Reproducible part II (R import and plotting):

library(raster)
library(rgdal)

# Raster
ras = raster::stack("NDSI_2019.tif")
proj4string(ras)

# ROI
roi = readOGR(".",
              "SampleROI")
proj4string(roi)
roi = spTransform(roi, CRSobj = crs(ras))

# Plot
plot(ras[[150]])
plot(roi, add = T)

The NDSI_2019.tif and SampleROI.shp files can be accessed without running the Earth Engine code here.

4
  • If you add the image to the GEE map, does it render in the correct location compared to the basemap?
    – Jon
    Commented May 26, 2020 at 17:34
  • @Jon Yes it does. Commented May 26, 2020 at 17:52
  • Could you upload the tif and SampleROI to try out the R part ? Commented May 27, 2020 at 8:09
  • @CésarArquero done. Commented May 27, 2020 at 15:58

1 Answer 1

3
+100

The issue is in the projection you are assigning the image for the export in Earth Engine. I could not get it to work with that projection either, but if I changed it to another they align as expect.

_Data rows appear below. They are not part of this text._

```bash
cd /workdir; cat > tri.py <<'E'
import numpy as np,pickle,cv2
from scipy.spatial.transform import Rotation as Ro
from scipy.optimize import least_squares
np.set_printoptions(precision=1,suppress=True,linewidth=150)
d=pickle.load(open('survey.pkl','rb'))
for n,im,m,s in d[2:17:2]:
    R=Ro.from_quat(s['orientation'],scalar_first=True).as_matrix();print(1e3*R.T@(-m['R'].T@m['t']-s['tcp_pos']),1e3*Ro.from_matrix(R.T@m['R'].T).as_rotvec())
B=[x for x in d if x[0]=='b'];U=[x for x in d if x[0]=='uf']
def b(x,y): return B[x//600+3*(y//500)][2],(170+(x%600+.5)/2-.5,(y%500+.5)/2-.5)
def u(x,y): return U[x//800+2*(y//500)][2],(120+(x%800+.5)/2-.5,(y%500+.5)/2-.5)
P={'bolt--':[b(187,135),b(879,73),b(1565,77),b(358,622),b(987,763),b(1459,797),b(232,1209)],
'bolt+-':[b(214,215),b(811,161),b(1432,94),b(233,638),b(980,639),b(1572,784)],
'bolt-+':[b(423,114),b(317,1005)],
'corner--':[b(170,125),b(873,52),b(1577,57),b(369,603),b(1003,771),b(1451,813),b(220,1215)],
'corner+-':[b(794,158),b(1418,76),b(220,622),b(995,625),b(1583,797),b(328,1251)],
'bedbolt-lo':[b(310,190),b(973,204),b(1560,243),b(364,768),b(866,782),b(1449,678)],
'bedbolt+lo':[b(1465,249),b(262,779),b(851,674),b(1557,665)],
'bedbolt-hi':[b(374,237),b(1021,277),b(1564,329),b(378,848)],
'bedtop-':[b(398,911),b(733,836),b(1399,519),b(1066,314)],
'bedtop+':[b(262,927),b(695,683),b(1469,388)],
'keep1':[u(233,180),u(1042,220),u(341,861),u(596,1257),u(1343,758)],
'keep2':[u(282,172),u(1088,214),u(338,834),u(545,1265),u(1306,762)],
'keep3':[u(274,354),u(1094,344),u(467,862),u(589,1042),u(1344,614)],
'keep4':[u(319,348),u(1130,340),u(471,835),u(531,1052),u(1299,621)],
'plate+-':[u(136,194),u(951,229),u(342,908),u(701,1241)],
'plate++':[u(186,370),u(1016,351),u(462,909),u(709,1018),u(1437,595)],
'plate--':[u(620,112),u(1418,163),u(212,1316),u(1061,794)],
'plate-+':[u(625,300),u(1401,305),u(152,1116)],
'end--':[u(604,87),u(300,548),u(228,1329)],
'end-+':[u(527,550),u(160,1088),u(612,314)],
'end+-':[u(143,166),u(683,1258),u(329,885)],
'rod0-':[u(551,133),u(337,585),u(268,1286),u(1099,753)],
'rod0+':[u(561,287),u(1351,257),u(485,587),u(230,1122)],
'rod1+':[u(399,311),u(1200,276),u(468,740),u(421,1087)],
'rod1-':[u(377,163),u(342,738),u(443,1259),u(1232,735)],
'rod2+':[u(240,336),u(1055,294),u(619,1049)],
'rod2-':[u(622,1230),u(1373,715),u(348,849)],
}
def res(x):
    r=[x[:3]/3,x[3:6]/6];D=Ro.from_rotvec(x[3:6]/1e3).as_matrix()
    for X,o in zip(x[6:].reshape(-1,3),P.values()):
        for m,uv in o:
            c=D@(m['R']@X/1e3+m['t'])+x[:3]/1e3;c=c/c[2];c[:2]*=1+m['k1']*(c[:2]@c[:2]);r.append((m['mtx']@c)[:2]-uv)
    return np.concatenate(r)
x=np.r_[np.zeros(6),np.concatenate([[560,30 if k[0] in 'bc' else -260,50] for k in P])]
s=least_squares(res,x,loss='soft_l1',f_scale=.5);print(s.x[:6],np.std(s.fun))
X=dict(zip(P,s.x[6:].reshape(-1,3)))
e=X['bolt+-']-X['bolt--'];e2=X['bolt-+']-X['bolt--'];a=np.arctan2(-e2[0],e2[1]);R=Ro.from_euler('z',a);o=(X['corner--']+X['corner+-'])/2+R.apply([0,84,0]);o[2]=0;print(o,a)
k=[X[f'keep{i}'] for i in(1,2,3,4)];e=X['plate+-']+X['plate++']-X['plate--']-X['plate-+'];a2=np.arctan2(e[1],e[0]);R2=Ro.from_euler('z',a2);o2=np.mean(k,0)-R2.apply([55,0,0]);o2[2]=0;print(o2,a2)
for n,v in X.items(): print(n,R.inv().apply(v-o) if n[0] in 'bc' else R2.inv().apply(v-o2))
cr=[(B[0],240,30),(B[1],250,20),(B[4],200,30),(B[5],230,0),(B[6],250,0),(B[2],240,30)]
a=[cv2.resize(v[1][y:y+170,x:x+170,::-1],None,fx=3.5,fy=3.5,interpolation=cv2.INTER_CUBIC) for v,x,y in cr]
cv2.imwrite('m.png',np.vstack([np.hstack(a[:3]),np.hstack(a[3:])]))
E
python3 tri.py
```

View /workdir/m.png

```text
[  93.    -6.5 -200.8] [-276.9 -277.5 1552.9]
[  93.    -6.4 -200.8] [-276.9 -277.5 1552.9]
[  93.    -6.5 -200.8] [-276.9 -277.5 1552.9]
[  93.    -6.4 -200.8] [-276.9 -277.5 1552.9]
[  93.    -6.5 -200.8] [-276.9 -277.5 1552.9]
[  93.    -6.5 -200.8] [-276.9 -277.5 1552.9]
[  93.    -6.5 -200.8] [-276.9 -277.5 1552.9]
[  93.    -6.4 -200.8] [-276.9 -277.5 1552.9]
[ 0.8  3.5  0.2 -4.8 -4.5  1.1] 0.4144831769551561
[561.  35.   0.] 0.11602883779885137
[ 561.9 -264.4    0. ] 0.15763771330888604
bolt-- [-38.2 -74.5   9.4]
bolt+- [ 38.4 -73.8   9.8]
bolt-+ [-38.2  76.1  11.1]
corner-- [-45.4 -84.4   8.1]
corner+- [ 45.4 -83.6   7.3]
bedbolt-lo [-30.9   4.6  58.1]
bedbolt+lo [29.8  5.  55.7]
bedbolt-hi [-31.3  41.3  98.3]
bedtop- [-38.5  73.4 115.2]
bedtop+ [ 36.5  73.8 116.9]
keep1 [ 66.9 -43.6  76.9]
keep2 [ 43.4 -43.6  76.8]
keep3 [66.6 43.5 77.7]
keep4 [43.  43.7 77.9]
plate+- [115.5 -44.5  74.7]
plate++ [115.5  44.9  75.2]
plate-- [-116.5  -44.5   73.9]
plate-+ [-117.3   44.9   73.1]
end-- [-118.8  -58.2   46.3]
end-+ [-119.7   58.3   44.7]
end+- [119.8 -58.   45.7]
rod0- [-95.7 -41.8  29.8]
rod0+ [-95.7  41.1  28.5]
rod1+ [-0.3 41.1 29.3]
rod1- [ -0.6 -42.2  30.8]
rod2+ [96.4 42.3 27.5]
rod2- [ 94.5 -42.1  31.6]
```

You should export with a different projection, and then reproject layer if required.

//// Export the data
// Export table for plotting
Export.table.toDrive({
  collection: ROI,
  description: 'SampleROI',
  folder: "test",
  fileFormat: 'SHP'
});

// Export imagery
// Specify a crs as per Nicholas Clinton's advice
// https://gis.stackexchange.com/a/257647/67264
// Export a cloud-optimized GeoTIFF.
// See https://developers.google.com/earth-engine/exporting
var UTM11n = 'EPSG:32611';
Export.image.toDrive({
  image: ndsi_img,
  description: 'NDSI_2019_UTM',
  folder: "test",
  crs: UTM11n,
  maxPixels: 1.0E13,
  formatOptions: {
    cloudOptimized: true
  }
});

enter image description here

The only answer I can give you is that I have had issues with GEE not recognizing uncommonly used projections in the past, even when they had EPSG codes, and have to use the workflow described. Maybe it has something to do with it not recognizing the

"semi_major" and "semi_minor" arguments to Sinusoidal projections.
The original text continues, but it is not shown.